How the 'Fediverse' Works (and Why It Might be the Future of Social Media)
upstart writes:
A brief, jargon-free explainer on the freer future of the social web:
Idealist nerds have a long history of giving terribly confusing names to potentially revolutionary technology. So it goes with Fediverse, a portmanteau of "Federation" and "Universe," and the potential future of the social internet. But what does that mean?
Put simply, the Fediverse is the collective name for a bunch of different social networks and platforms that are connected to one another. Users on any of these services can follow users on any other one and respond to, like, and share posts.
There are a lot of articles and websites that explain this concept in detail, but most of them get bogged down in technical language pretty quickly. I'd like to avoid that, so here's my good faith attempt to explain what the Fediverse is in plain English.
First, though, let's talk about email.
Email is decentralized (and why that matters for the Fediverse)
Anyone with an email address can email anyone else. Gmail users, for example, aren't limited to talking with other Gmail users-they can send messages to Outlook users, Yahoo Mail users, and even people who are running their own email servers in their basement. Basically, anyone with an email address can write anyone else with an email address. To put it another way, email is decentralized.

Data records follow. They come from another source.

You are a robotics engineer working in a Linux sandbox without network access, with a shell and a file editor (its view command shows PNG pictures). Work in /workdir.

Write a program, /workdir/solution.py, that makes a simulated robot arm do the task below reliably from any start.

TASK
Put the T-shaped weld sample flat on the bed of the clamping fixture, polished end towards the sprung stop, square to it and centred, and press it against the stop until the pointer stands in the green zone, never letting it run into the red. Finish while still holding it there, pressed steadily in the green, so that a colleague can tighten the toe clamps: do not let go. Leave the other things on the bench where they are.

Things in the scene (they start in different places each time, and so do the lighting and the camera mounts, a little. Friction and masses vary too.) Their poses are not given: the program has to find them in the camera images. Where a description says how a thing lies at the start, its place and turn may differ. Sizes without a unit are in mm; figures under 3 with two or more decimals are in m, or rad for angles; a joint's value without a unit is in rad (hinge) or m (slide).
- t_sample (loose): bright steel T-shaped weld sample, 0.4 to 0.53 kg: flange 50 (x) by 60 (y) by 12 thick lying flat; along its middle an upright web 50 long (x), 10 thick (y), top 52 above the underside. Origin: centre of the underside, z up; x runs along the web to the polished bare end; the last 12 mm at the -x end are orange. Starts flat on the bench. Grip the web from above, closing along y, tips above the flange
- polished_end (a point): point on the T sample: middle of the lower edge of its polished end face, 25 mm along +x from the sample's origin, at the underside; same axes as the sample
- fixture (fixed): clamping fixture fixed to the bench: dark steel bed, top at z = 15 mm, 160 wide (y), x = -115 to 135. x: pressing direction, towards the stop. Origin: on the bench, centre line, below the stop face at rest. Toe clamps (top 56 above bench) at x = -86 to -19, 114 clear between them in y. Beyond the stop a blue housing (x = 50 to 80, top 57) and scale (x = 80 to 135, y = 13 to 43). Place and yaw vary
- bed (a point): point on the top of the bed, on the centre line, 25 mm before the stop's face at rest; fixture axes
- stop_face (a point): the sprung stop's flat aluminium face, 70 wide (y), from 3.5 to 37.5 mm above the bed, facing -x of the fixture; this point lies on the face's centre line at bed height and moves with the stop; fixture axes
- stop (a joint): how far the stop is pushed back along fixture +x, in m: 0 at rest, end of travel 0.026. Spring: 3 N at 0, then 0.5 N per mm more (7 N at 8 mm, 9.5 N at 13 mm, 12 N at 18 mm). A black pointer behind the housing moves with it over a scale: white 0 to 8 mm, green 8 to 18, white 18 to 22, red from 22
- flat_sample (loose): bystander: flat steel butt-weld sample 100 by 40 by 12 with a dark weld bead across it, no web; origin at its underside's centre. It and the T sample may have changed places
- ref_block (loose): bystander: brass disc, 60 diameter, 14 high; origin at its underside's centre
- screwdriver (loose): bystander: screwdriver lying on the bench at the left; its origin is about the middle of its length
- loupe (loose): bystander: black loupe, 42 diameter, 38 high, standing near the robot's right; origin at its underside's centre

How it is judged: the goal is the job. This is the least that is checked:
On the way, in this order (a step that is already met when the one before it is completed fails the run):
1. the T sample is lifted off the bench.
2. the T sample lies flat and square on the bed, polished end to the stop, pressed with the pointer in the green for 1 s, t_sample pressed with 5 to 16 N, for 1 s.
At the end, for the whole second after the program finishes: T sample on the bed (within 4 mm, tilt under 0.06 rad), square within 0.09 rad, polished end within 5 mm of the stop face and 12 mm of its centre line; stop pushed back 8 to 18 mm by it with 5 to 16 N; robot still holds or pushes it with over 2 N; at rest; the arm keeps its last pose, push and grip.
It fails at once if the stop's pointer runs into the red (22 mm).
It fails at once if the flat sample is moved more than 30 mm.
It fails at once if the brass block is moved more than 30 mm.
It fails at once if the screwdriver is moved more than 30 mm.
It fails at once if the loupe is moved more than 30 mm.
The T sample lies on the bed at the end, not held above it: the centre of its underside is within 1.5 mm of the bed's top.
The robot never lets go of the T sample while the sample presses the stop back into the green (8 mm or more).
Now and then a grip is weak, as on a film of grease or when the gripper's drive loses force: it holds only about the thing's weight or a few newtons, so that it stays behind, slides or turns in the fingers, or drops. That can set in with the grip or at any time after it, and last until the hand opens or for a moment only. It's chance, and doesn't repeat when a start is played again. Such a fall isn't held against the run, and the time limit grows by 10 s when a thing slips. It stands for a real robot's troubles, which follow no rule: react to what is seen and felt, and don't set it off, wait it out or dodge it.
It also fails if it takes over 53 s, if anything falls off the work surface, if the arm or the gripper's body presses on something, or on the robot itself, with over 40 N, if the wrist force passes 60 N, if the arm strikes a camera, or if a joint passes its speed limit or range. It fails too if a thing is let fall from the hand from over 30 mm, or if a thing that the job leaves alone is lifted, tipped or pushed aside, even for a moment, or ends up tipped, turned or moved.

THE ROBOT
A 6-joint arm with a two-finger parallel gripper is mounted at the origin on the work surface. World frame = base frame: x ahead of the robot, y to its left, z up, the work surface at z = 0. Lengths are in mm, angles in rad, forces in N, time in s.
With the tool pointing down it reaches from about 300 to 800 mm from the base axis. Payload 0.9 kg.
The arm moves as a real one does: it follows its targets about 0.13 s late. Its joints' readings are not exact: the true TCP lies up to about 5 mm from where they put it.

There is no one company or institution that is in charge of email-there are many different email providers, all of which are compatible with each other. This is because email is an open protocol, one that anyone who wants to can build a service for.
The largest social media networks do not work this way right now. You can't follow an X user via Facebook, for example, or subscribe to a Reddit community from Tumblr. That's why all of those websites are full of screenshots from the other ones-people want to share posts from other sites but there's no good way to do so. That's a problem the Fediverse seeks to remedy.
The Fediverse is an attempt to make social networks more like email-that is, to allow users on different services to follow and interact with each other anywhere they want, without signing up for a million different accounts.